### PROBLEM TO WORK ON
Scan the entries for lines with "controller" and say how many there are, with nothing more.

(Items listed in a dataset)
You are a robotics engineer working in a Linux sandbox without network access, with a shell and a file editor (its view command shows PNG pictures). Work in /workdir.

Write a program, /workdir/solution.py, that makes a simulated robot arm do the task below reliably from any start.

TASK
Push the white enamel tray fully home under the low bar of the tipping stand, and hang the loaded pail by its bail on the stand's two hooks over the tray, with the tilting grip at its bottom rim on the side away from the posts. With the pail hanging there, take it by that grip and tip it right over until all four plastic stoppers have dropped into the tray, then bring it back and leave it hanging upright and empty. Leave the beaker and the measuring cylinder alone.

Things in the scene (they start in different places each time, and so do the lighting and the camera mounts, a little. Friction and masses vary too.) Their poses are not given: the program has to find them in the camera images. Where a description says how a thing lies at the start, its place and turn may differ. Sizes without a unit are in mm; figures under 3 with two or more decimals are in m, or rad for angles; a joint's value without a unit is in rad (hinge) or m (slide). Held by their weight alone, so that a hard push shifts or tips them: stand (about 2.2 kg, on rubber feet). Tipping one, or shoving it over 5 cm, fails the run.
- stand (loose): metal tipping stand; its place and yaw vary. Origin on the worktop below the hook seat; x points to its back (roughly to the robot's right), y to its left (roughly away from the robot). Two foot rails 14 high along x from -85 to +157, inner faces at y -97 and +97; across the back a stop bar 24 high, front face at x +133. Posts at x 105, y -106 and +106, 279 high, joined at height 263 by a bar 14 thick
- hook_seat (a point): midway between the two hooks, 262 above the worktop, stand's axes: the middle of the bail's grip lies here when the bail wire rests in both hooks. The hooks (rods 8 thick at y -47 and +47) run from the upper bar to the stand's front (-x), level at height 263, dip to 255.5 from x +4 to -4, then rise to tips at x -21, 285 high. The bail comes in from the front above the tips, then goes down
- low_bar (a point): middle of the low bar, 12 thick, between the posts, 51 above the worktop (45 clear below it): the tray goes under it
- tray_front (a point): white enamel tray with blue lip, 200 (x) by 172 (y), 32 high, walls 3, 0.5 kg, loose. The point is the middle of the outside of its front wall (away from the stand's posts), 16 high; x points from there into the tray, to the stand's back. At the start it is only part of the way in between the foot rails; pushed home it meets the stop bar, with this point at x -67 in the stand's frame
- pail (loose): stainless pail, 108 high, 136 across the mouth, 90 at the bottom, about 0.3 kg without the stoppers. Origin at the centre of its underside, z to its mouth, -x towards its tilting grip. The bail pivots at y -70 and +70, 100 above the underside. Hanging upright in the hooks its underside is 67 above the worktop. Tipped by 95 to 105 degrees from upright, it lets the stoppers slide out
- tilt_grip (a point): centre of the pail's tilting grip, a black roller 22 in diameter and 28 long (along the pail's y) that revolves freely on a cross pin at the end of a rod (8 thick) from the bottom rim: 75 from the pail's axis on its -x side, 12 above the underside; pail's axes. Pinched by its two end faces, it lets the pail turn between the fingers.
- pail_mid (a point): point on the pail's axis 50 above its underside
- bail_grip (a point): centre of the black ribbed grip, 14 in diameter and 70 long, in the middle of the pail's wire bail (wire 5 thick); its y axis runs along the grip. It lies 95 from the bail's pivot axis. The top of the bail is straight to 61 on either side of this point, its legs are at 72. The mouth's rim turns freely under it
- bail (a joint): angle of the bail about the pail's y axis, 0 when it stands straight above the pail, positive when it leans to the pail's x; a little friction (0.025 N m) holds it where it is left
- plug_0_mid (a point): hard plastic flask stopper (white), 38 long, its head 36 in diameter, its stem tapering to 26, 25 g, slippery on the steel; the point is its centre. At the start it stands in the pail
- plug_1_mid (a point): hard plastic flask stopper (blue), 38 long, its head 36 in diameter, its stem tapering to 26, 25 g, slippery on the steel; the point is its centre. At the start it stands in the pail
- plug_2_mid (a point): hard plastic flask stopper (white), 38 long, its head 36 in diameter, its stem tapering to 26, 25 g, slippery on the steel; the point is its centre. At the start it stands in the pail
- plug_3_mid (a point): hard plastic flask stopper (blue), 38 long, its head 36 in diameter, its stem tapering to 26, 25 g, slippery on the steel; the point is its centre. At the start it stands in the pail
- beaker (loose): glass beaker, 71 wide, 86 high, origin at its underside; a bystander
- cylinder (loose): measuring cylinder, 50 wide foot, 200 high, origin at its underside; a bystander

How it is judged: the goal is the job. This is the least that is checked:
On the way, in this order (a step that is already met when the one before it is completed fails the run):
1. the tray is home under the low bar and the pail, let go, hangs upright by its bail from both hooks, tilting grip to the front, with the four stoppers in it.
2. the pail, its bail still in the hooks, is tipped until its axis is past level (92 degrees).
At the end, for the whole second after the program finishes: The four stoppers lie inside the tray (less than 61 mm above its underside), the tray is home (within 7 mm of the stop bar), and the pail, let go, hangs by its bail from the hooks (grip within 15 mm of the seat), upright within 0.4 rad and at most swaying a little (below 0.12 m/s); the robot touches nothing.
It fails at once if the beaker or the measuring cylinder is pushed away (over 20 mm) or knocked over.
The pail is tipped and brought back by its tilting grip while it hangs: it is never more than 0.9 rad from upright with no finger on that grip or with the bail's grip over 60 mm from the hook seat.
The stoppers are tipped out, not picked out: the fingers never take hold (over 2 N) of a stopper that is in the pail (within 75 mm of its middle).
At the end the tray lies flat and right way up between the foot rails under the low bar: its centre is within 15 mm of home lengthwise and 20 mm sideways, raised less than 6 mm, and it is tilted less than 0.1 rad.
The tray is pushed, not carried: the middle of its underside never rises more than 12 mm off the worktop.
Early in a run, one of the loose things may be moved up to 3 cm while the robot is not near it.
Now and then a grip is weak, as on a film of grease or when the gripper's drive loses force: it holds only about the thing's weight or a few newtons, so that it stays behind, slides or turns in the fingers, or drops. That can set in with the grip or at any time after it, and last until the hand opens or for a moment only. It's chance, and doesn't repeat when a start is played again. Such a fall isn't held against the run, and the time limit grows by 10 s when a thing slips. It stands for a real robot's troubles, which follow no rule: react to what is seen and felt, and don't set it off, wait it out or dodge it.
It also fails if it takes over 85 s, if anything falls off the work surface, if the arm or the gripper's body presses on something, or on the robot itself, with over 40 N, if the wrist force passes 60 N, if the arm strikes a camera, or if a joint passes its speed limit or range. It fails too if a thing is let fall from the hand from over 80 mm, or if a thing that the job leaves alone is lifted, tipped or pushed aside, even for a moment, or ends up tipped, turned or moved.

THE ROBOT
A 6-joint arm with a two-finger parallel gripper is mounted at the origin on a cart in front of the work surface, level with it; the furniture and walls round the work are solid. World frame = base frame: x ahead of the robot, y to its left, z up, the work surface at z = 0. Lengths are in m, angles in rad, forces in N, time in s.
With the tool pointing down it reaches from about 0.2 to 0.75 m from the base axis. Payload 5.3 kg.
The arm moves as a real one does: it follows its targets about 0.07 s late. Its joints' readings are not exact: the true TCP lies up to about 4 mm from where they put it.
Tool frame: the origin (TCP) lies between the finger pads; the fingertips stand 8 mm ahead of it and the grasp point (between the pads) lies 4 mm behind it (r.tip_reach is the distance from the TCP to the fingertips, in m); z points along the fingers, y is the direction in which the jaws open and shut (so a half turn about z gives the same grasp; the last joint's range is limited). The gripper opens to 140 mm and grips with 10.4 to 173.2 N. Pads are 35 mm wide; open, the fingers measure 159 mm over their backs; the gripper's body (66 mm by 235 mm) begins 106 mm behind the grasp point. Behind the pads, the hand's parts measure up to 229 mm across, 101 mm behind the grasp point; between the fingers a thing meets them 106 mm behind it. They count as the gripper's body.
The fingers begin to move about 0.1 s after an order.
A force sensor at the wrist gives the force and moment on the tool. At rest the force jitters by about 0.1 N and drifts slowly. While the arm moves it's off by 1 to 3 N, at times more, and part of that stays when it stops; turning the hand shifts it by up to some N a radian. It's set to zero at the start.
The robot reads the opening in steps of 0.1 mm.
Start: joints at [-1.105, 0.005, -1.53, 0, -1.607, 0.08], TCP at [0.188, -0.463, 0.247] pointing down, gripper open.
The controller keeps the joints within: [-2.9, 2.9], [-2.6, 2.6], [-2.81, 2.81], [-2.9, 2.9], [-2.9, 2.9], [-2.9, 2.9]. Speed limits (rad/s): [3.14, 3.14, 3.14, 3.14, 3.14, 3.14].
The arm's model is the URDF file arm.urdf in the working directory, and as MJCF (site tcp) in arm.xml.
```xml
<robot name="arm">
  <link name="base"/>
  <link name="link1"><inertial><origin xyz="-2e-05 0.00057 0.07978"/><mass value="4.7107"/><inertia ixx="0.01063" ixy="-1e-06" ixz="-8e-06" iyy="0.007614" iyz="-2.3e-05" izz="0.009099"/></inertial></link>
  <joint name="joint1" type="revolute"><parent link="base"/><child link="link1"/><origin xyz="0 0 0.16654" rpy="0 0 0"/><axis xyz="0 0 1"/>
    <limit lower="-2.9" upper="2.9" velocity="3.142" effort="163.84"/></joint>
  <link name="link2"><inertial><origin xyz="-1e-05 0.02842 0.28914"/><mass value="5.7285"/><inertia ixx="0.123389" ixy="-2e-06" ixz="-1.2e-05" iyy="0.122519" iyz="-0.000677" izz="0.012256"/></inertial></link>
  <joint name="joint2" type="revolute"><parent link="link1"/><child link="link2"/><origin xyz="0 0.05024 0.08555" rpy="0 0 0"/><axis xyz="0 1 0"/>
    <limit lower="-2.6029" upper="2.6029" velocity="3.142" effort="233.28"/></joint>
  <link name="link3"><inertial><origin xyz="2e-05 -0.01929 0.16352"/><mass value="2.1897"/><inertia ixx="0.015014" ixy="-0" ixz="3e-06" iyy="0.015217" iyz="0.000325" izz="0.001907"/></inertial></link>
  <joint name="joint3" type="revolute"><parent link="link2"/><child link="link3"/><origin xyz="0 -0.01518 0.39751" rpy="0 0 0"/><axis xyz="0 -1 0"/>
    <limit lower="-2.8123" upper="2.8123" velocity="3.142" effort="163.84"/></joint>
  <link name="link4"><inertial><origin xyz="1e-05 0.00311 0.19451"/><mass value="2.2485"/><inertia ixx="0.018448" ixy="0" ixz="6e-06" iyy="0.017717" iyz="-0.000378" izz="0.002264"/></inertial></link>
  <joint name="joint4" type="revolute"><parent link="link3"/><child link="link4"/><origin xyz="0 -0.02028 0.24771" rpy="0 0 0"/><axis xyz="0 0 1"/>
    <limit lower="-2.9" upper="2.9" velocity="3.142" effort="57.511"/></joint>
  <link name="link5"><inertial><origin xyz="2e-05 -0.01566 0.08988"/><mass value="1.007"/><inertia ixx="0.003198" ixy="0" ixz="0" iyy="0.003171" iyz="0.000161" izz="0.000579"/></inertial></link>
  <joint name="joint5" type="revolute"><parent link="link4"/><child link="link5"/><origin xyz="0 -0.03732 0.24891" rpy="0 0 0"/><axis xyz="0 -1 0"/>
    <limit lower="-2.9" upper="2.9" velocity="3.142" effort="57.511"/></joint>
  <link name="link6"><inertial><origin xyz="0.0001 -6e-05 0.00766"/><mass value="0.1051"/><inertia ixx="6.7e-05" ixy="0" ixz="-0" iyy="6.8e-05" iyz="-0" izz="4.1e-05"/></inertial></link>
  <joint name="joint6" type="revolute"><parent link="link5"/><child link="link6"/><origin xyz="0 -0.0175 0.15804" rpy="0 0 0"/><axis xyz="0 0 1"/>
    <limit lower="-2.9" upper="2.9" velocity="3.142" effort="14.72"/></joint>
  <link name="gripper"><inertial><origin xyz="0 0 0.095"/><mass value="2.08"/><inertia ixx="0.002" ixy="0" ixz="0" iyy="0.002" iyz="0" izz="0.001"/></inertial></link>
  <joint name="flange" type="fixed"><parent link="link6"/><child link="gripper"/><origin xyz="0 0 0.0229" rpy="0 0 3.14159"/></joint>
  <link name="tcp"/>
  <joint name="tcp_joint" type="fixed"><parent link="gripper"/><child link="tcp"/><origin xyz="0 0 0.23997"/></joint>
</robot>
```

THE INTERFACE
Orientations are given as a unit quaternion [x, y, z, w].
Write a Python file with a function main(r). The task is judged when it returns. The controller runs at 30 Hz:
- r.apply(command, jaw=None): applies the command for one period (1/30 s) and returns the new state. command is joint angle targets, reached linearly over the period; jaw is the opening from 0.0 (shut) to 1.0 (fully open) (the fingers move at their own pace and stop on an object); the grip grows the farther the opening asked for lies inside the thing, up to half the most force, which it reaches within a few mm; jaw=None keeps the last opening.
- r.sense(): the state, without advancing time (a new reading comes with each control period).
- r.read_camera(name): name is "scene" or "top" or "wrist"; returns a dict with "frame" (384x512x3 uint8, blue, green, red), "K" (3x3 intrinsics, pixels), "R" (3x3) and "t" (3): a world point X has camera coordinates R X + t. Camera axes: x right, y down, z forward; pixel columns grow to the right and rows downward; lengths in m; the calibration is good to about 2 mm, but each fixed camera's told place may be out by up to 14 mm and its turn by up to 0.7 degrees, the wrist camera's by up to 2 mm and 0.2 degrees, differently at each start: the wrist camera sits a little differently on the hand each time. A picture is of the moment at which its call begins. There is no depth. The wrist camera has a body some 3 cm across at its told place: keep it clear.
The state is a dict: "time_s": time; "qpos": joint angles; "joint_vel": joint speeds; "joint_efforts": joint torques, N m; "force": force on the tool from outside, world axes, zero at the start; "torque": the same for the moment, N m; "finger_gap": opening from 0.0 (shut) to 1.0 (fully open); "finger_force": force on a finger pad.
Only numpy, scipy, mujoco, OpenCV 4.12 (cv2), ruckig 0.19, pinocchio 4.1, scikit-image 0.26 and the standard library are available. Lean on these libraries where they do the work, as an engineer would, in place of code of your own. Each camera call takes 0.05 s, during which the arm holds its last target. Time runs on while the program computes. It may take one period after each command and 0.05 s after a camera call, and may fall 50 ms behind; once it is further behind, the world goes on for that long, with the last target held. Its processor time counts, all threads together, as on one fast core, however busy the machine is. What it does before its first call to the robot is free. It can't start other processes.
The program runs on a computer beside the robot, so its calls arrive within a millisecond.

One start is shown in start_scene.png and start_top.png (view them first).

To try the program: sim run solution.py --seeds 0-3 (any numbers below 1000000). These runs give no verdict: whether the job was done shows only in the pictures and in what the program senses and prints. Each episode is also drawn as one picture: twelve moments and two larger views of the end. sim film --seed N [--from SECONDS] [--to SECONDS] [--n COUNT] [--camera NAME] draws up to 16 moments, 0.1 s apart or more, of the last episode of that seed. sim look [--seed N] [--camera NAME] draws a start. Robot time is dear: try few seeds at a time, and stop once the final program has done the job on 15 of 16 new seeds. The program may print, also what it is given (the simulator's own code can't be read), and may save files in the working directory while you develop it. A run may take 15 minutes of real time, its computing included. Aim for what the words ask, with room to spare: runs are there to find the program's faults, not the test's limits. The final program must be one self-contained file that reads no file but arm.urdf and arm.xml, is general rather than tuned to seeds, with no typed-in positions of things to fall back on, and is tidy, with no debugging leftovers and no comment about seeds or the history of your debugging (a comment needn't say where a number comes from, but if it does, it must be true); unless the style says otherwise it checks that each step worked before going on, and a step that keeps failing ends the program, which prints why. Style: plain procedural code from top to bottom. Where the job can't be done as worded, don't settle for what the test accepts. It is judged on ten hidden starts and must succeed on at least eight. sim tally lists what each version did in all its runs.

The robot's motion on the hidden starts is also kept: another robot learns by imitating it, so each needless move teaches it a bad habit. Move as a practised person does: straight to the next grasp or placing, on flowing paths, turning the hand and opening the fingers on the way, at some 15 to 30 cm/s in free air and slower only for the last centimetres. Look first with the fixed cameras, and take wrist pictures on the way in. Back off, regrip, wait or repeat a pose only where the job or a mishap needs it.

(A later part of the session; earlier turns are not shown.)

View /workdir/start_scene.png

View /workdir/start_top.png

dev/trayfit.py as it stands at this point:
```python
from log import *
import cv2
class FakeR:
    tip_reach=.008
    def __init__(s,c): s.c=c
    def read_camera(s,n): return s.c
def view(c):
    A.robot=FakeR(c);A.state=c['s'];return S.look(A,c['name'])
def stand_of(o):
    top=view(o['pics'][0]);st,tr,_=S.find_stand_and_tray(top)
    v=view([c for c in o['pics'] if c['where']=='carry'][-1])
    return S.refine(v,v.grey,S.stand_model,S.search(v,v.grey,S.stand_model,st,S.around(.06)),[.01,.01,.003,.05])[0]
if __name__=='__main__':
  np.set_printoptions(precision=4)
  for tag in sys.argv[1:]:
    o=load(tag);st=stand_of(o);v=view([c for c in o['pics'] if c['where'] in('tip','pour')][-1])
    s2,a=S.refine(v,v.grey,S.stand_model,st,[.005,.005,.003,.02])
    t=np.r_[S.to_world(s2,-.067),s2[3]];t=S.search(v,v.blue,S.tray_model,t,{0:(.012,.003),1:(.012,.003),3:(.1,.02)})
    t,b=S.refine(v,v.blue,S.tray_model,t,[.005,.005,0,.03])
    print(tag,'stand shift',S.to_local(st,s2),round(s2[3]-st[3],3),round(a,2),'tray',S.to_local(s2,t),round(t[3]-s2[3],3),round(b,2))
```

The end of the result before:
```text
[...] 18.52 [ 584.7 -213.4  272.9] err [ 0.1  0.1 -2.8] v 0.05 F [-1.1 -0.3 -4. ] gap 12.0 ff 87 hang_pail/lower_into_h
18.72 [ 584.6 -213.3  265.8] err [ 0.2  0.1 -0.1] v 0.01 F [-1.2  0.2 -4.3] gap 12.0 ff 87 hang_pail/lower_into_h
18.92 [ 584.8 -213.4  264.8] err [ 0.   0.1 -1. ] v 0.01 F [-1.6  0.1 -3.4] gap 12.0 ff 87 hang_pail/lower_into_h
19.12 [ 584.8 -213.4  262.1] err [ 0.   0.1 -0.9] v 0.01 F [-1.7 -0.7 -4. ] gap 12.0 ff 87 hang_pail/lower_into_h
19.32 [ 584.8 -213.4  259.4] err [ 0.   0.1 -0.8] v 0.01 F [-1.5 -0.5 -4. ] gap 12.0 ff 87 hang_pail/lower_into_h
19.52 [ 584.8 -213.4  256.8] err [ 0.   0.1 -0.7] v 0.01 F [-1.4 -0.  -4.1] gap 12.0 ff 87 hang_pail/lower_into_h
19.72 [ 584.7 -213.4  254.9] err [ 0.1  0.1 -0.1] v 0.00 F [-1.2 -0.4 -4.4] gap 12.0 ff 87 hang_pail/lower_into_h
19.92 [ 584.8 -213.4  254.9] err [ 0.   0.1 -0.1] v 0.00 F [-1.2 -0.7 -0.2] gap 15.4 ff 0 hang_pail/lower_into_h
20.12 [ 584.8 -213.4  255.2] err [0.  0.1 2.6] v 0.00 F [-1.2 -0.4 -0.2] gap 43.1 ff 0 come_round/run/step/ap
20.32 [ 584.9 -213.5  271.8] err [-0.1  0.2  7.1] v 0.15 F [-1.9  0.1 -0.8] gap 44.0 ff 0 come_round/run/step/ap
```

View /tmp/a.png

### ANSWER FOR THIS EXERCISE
2